However, China’s huge success in winning awards — coupled with growing evidence of the government’s deep pockets — has inspired some fiery criticism, including from Jack Chow, a former first assistant director-general of the WHO, who helped create the Global Fund.
Chow, now a professor at Carnegie Mellon University, has said that the Chinese Ministry of Health seeks aid only because the Chinese government chooses instead to lavish funds on “hard power” agencies or to invest it in other sectors.

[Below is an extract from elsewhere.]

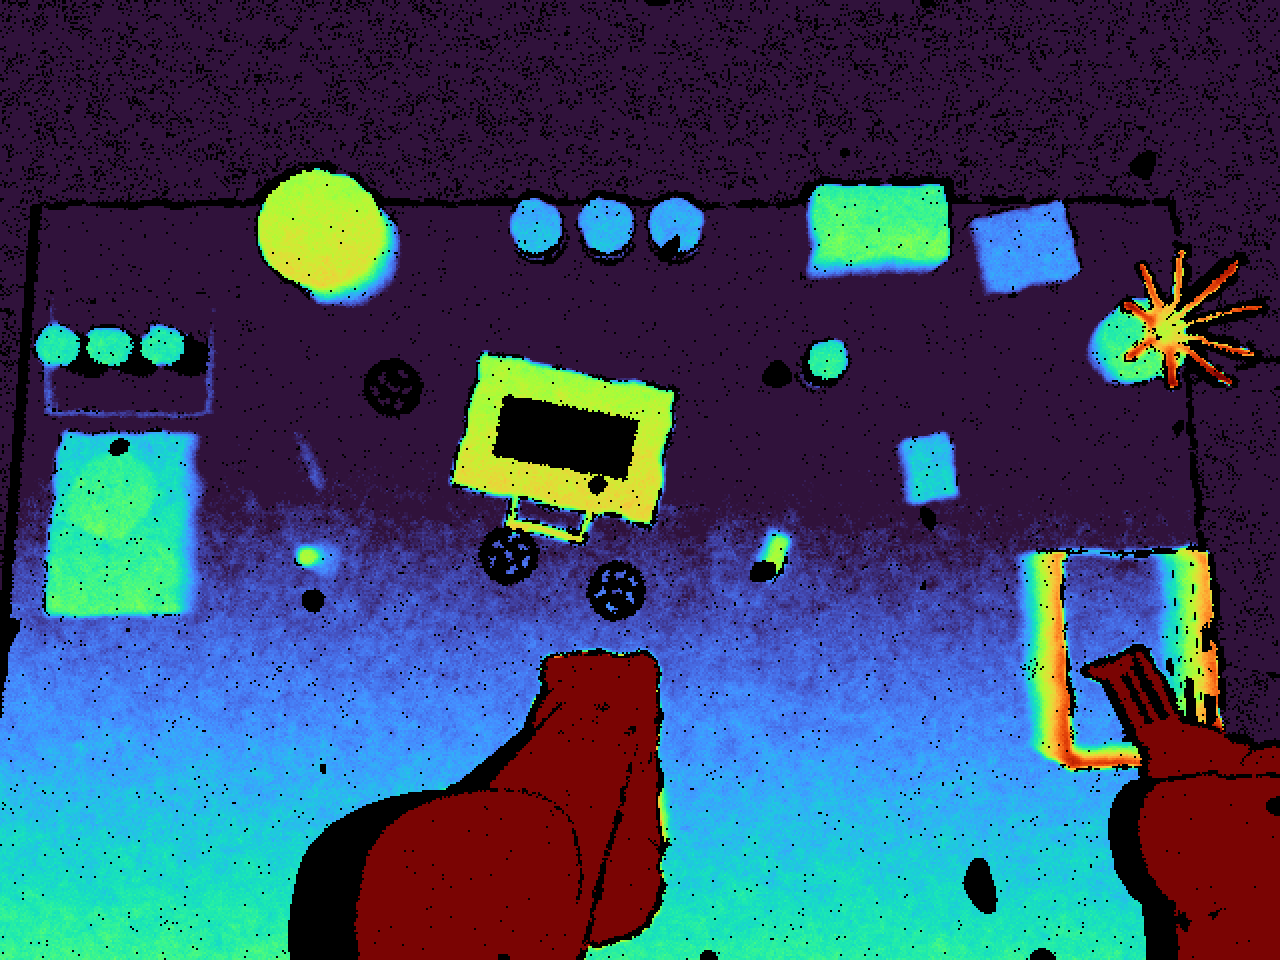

“China’s persistent appetite threatens to undermine the entire premise behind the Global Fund,” he wrote in the July issue of Foreign Policy.
At a time when the fund is struggling for contributions, he wrote: “Donors will grow even more reluctant if they realize that substantial funds are being awarded to a country that can more than pay for its own health programs.”
China’s contributions to the fund amount to only US$16 million, compared with US$5.5 billion from the US, the leading donor, he wrote. Fund officials have been reviewing the question of eligibility criteria and lower-than-expected donations are now forcing them to be more selective about recipients.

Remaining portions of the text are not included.